In other AMA news, several family physicians have been elected to the board for the upcoming year. The organization named David O. Barbe, MD, Mountain Grove, Missouri, chairman-elect; Stephen R. Permut, MD, JD, Philadelphia, Pennsylvania, secretary; and William E. Kobler, MD, Rockford, Illinois, board member.

President-elect Hoven is an internal medicine and infectious disease specialist from Lexington, Kentucky, and is only the third woman to hold the title of president since the AMA’s inception in 1847.

The AMA also announced the results of its fifth annual National Health Insurer Report Card, a look at how well the largest health insurance companies in the country handle medical claims.
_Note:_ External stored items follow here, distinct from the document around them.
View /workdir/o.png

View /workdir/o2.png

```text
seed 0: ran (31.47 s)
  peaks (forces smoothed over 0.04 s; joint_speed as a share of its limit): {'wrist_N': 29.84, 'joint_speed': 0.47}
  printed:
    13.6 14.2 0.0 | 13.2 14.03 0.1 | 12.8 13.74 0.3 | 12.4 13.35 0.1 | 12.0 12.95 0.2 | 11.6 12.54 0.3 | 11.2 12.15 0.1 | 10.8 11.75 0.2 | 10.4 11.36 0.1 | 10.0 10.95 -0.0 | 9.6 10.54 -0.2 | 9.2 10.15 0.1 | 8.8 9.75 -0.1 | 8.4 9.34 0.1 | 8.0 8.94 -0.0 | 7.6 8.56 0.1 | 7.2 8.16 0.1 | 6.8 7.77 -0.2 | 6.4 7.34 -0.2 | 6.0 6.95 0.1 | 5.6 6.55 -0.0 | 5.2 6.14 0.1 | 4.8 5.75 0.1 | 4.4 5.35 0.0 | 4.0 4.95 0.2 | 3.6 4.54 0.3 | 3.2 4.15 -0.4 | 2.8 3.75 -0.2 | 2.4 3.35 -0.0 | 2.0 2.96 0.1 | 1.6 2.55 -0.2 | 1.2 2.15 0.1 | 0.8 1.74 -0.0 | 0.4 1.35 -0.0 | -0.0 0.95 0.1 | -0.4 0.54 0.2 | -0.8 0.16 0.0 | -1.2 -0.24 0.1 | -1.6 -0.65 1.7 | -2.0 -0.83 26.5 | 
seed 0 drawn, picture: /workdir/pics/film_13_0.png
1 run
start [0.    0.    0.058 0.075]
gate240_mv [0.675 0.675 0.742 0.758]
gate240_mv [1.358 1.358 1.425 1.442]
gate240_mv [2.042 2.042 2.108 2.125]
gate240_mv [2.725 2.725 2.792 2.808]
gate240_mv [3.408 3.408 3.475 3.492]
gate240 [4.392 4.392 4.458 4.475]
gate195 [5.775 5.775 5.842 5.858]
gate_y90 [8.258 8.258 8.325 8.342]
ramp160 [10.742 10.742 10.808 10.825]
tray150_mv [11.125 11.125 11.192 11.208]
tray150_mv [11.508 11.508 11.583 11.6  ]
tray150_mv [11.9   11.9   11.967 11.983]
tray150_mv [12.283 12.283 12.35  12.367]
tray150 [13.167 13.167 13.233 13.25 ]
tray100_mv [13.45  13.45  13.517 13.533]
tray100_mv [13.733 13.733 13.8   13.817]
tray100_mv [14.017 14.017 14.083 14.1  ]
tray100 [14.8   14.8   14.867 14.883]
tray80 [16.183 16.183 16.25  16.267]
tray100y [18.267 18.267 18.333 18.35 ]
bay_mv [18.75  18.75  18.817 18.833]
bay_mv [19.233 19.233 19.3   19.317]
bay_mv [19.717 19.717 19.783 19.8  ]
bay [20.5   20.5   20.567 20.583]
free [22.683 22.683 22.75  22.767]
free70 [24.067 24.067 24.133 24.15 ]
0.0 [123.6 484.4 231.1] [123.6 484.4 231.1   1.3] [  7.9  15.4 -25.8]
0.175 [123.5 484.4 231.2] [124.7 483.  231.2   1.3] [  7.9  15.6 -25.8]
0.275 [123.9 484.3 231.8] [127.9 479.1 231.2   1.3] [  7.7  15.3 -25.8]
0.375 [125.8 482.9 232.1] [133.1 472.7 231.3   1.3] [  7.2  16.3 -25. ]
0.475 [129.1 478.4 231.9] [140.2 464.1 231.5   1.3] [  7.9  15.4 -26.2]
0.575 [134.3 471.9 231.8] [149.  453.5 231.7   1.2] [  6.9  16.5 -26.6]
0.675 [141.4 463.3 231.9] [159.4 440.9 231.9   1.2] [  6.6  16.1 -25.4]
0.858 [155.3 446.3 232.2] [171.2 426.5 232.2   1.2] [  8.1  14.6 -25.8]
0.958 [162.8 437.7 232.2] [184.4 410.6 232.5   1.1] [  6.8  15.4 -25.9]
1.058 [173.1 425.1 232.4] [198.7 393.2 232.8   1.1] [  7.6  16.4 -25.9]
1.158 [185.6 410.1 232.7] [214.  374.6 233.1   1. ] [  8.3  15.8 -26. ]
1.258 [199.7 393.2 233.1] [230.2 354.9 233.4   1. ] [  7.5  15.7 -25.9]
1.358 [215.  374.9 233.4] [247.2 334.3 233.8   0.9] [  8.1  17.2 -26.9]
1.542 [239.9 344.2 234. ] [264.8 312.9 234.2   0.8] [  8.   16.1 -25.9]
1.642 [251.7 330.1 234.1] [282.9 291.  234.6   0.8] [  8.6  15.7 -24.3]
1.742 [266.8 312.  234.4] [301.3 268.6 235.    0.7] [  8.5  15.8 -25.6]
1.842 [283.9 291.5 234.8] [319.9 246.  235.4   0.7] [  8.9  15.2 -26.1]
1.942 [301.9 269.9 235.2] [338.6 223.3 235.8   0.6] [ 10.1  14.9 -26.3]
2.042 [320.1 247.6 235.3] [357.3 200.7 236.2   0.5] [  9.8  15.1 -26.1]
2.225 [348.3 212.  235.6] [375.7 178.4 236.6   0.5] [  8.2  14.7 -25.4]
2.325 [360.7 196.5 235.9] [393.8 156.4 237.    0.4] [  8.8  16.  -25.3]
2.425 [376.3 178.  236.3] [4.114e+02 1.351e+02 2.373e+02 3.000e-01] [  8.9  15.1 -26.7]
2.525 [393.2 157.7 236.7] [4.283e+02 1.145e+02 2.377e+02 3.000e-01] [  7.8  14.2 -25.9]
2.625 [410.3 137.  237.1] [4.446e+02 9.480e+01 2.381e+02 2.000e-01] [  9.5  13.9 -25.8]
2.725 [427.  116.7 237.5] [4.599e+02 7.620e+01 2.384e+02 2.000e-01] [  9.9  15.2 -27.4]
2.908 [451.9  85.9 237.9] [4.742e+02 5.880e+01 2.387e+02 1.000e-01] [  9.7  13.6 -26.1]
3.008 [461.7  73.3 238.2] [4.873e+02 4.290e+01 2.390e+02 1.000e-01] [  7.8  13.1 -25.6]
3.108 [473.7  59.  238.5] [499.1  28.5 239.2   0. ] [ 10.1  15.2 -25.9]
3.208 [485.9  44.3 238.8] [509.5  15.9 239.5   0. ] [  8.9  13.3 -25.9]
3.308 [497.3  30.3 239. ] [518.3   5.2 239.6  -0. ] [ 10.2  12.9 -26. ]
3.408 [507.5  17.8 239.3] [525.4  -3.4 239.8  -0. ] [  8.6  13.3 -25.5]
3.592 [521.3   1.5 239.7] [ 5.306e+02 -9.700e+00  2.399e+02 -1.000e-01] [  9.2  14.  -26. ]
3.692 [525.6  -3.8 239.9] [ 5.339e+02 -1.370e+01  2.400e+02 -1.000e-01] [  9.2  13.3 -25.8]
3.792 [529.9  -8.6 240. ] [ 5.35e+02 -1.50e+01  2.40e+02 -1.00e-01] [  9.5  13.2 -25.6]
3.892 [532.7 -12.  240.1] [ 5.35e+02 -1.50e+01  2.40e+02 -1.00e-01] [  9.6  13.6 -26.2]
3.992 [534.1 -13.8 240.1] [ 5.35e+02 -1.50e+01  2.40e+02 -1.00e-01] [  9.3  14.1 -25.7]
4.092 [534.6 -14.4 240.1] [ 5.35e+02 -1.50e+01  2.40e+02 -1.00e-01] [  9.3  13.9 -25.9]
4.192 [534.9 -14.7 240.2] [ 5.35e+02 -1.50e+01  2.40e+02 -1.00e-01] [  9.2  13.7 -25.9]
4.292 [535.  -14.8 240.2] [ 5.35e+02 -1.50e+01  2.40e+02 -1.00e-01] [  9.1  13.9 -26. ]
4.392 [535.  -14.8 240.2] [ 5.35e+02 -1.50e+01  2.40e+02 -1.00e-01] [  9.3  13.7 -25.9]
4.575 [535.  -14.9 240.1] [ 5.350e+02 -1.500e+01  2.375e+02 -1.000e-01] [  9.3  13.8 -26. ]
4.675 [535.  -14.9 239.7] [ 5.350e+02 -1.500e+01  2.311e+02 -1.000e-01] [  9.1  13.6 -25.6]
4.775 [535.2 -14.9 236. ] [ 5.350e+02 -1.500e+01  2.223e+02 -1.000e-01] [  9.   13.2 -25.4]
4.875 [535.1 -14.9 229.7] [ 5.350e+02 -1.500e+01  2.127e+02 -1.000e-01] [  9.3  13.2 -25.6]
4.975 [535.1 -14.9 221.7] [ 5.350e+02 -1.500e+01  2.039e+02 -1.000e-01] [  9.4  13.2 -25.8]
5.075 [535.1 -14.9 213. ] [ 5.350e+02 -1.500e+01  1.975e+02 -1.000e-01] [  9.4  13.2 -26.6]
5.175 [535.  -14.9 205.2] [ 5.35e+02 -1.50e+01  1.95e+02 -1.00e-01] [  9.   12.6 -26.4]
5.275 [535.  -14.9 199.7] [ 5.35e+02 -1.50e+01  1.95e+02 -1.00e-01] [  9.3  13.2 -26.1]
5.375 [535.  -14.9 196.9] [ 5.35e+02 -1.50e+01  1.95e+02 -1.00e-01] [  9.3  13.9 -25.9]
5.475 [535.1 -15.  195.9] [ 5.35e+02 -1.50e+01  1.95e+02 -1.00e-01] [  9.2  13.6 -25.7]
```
The news is good: The rate of accuracy improved for all of the health insurance companies examined since last year’s report card.

Private health insurers made fewer mistakes on the medical claims they paid in 2012 compared with 2011 (9.5% versus 19.3%, respectively). As a result, the healthcare system saved $8 billion in administrative work it did not need to conduct to fix mistakes, the AMA says, although an additional $7 billion could be saved if insurance claims were always paid correctly.